So, understand the exchange process. The requirements and the steps. Learn it well before you need it. Selling is very stressful and exchanges can be doubly so. You are doing two transactions.

It goes without saying that you should have a good CPA and they should be up to speed on your plans. If they understand your desire to sell they can help you structure everything. They may even know someone looking for a property like yours.

FSBO:

This is pretty simple: do not sell your own property. Don’t do it. In the residential world it’s not a big deal to sell your own house or that short term rental that didn’t work out quite so well but commercial is a whole different animal. Unless your job is selling the type of property you are listing don’t do it.

Harsh? Yup. FSBO in the commercial world kills more deals than just about anything else. The fee you pay to a good listing broker to handle all the details of the sale is well worth it. Most importantly you want their expertise in determining pricing, targeting potential buyers and keeping track of interested parties. You will get a higher price with a broker than without. Don’t think for a moment you’re saving any money. There are plenty of buyers that will not even look at a property listed FSBO because they’re so difficult to deal with.

Keep it simple and say NO to FSBO.

Knowing where the market is:

I realize that I just told you to hire a broker to help with selling and now I’m telling you to know where the market is but they’re not in opposition. Wherever you get your information you need to understand where the current market for your property is. Without understanding this you will have no idea how to plan for the timing, contingencies or other issues that may be specific to the current market.

An extreme example was the downturn in 2008. Actually late 2007 when very suddenly, around September, the CMBS market dried up. If you had gone to list your 20,000sf mixed use property in November and not been aware of where the lending market was you’d have been in for a rude shock. Not that the downturn wasn’t rude enough on it’s own.

Knowing the market, even in a cursory way, will also help you understand where your property fits in the market. Are you the nicest house on the worst block, so to speak. What are the strengths of your property and the weaknesses. Where can you expect a savvy buyer to zero in on their due diligence and use to try and get some concessions.

So as you begin to consider selling have conversations with your CPA, your lawyer, your banker and maybe especially your broker. To understand the current market and what issues may arise that will impact your potential sale.

Failing to Assemble a Full Package on The Property:

Well if you hire a broker they’ve put together a full package, right? Well, yes they should do that but it is reliant upon you as the seller getting them all the relevant information to build the package. Just saying ‘list my property for $1m’ is going to make life a pretty big pain for everyone.

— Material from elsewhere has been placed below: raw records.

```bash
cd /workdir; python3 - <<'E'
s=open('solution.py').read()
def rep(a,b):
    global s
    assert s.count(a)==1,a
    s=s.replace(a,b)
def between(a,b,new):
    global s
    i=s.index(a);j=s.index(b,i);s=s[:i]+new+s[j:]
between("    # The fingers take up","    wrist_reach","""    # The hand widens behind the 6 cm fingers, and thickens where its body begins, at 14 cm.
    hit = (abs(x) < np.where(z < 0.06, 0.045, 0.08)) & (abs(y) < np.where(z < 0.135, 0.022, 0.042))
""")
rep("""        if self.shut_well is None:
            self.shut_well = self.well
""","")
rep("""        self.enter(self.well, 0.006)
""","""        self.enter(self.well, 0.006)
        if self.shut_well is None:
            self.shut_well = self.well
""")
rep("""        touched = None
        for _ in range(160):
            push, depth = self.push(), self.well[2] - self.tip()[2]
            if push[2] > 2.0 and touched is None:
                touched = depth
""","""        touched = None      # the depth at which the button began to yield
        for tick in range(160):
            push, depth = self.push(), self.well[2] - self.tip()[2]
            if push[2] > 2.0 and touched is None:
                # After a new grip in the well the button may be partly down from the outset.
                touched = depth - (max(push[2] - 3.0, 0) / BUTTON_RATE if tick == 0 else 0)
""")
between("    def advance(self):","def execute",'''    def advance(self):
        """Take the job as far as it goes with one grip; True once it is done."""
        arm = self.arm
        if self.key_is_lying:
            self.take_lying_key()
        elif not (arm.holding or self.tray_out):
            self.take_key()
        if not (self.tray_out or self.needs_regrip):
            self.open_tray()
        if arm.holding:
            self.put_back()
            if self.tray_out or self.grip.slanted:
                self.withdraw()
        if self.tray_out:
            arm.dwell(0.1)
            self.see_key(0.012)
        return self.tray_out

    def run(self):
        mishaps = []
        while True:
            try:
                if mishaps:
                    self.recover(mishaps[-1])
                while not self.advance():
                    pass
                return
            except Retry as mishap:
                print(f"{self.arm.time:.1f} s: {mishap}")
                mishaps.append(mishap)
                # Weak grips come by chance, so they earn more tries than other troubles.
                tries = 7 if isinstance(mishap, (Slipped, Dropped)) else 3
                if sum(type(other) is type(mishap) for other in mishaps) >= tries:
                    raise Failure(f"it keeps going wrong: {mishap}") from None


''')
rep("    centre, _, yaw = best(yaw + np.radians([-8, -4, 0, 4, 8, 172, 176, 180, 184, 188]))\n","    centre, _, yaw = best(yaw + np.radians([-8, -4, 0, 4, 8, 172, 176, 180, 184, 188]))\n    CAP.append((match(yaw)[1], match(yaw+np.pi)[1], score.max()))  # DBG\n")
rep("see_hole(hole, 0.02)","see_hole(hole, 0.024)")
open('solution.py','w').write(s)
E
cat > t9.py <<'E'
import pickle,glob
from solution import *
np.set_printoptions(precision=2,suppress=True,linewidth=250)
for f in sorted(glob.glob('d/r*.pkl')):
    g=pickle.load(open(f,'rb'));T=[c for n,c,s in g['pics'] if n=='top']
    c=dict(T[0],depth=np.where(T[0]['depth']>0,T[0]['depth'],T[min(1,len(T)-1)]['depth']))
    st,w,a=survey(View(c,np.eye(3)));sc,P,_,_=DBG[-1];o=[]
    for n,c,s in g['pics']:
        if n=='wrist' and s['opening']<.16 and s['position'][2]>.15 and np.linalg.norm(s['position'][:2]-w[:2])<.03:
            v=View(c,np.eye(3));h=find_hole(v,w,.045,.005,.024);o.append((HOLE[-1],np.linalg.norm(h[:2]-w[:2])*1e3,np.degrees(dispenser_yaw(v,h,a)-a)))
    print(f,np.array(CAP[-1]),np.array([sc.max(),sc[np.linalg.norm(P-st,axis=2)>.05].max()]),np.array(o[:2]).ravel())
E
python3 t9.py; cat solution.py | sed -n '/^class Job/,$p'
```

Collect and deliver to your broker income and expense reports; rent roll; capital improvement details for the prior two years; tax records; legal / dispute records; insurance claims; etc. The more detail you can provide the better package can be built and the better picture a buyer can get even before they walk your property. Every property has issues. Don’t hid yours put them out there right next to the good stuff so buyers can determine whether they can make it work.

When you don’t provide a complete package up front you are setting up for seemingly endless requests by potential buyers for everything. Clean it up and make it faster for people to evaluate and get to yes.

Not Having a Lawyer:

I said it before in the buyers mistakes post and I will say it again louder here: GET A REAL ESTATE LAWYER.

If they don’t know what ‘estoppel’ is they’re not a real estate lawyer. Get someone who knows the local market and understands the type of building you are selling.

In many states the seller has very little to do and in fact has very few options to exit a contract once it has been executed. Having a lawyer on your side can help mitigate this and a myriad of other potential pitfalls.

Understanding The Timing:

As a seller you need to have a good understanding of how long things are going to take. You need to be able to set not only your (and any partners) expectations but you will need to be able to anticipate when certain things might occur.

A great example is knowing that the 1500 acre ranch you just listed for sale could take between two and five years – or more – to sell. If you understand this you will plan accordingly for next steps and determine your required due diligence period as well.

How long do you need to wrap up any projects with the building? How long do you need to secure an exchange property? How long do your partners require? How long do you need to move all that stuff you’ve been storing out behind the building?

Get a clear understanding of how long you expect the listing period to take; the due diligence period and any contingencies as they come up. If the buyer is going to require a Phase II Environmental Report to be completed how long is that going to take.

Not Cleaning Up Title Issues:

Many, many properties have title issues that need attention. From legacy easements to rights of way. As a seller you should pull title to your own property and review everything in it. if there are issues you need to work to get them resolved before listing.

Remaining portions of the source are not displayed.